Первый раз он запомнил навсегда, в подробностях. Через два дня после выхода из голландского Капштадта, где взяли провиант и воду, в каюту ворвался ставший за время плавания задушевным другом и верным собутыльником Вильстер:
— Парус на горизонте!
Александр выскочил на палубу, схватил подзорную трубу, углядел в волнах сначала две мачты с прямыми парусами, а потом и флаг.
— Португал — бросил он столпившимся вокруг офицерам.
— Как есть португал — согласился штурман, взятый в Амстердаме голландец, приятель Вильстера.
Меншиков обвел своих людей взглядом, и вдруг почувствовал, что окружающие его моряки, включая, что странно, даже отправившихся в экспедицию русских, до того дальше Готланда не выходивших, чего-то ждут. Что-что, а распоряжаться людьми князь за свою нескучную жизнь научился отменно, и потому не вполне еще понимая, в чем дело, вновь — выигрывая секунды на размышление приложил трубу к глазу, а потом изрек в пространство:
— Нашим курсом идет, португал-то.
Подождал, не дождался ничего кроме согласного сопения, и продолжил:
— Куда ж его, болезного, ветром влечет, любопытно?
— Так известное дело — мгновенно ответил штурман. Коли бриг, так не иначе к Берегу Индиго идет, на форт Мозамбик. За черным деревом.
Рассказы голландцев в памяти всплыли мгновенно. Князь помнил, что "черным деревом" называли негров, обращенных в рабство. Но помнил он и другое:
— А почему он на восток идет? Рабов ведь на западном берегу берут?
— Это в Америку на западном — охотно разъяснил другу Вильстер. А с восточного берега в Ост-Индию. А может в Бразилию — там, чай, португальцы те же.
— Ромом, верно, загружен — мечтательно произнес штурман.
— Ромом? — Светлейший вспомнил, что в Африке за рабов расплачиваются чаще всего оружием и спиртным.
— Ружья и ром нам, несомненно, не помешали бы — протянул Вильстер.

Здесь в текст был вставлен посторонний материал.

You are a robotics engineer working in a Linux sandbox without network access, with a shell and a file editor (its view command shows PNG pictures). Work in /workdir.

Меншиков понял. Голландцы были с Лиссабоном на ножах издавна, и команда, часть которой уже погуляла по морям, а другая — наслушавшись их повествований, не видела ничего странного в том, чтобы прибрать португальца к рукам. Тем более, за южной оконечностью Африки.
"А что? — загорелся мыслью Александр. Проверим, на что мои молодцы способны, а? Да и — коль уж решил на воровских моряков опираться, надо чай, и самому ремесло попробовать... да и скучно в этом море чертовом!"
— Передайте на "Индию" — атакуем — приказал он Вильстеру, и, убирая трубу, рявкнул повеселевшим голосом:
— Орудийную палубу к бою! Мушкетеров — на реи, как сойдемся — огонь по палубе!
Бриг догнали быстро — куда ему от новых фрегатов уйти? Дав пару пушечных залпов по рангоуту, приблизились с двух сторон на мушкетный выстрел, потом абордаж...
Когда все было закончено, и квартирмейстер, обследовав захваченный корабль, доложил, что гружен он и впрямь ромом, фузеями, табаком, а також железом и порохом — по-видимому, для Мозамбика, и гружен неплохо — тысяч на сорок ефимков, Меншиков, распорядившись оставить призовую партию на судне и вести бриг в составе эскадры, впервые почуял: будет дело. Первый успех не то чтобы вскружил ему голову — нет, опальный вельможа отлично понимал все сложности своей задачи. Но, обладая превосходной интуицией, оттачивавшейся долгие годы рядом с совершенно непредсказуемым Петром, он без участия рассудка, неизвестным науке до сих пор чувством ощутил приближение успеха.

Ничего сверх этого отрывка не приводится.